You can actually just stop at “you observe.” That’s my whole point. The “I” in this equation is always there. You write the words. You write the prompts that steer the AI or the editorial team. You click the camera button. You edit the photo or have it edited according to your desires, and the crop, the color grade, the decision to lighten a shadow under an eye—all of that is the “I” tugging at the fabric.

And yet, first‑order reality does exist. It is a real thing. Take, for example, the path a lightning bolt chooses to take across the sky. What looks like a decision is physics doing what physics does: stepped leaders groping downward, charge differentials ionizing the air, the least‑resistance route snapping into light and heat without a self‑aware narrator saying here, not there. Or consider how a forest decided to grow and why—a pattern woven from seed rain, mycorrhizal bargains, light gaps, and windfall, no central committee, no architect’s blueprint, just countless local kisses of chemistry and chance.
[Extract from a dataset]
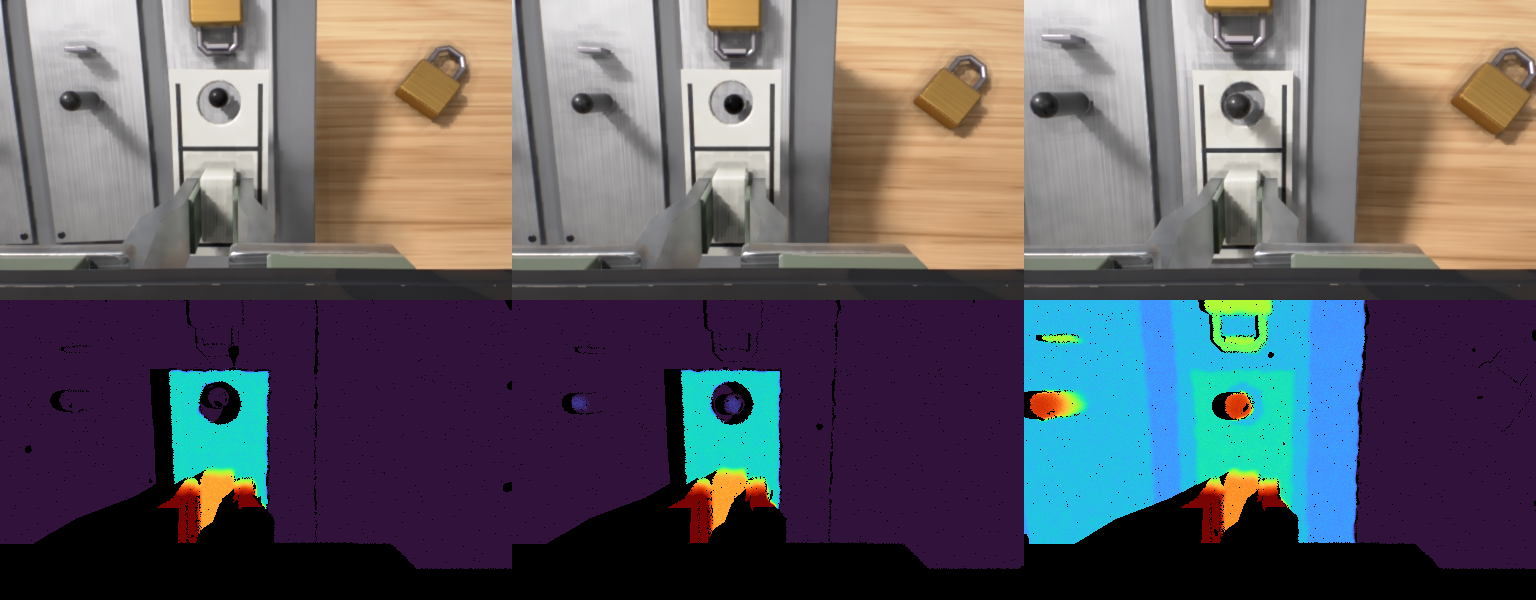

Those are first‑order things. How humans intermingle—the raw fact of who passes whom on a sidewalk, who shares a meal, who trades a rumor—that’s first‑order too, a mesh of observable events we can count and map without ever asking the participants what they think they’re doing.

Any agent, though, is capable of second‑order systems thinking by the very nature of being an agent. To act is to insert yourself into the system and change it. You cannot pluck a string and pretend your fingers aren’t part of the music. And once you feel that, you can’t stop seeing the “I” that adjusts the frame, the “I” that edits the transcript, the “I” that writes the prompt—always already there, always already steering, even when you believe you’re only observing. That isn’t a flaw. It’s the engine.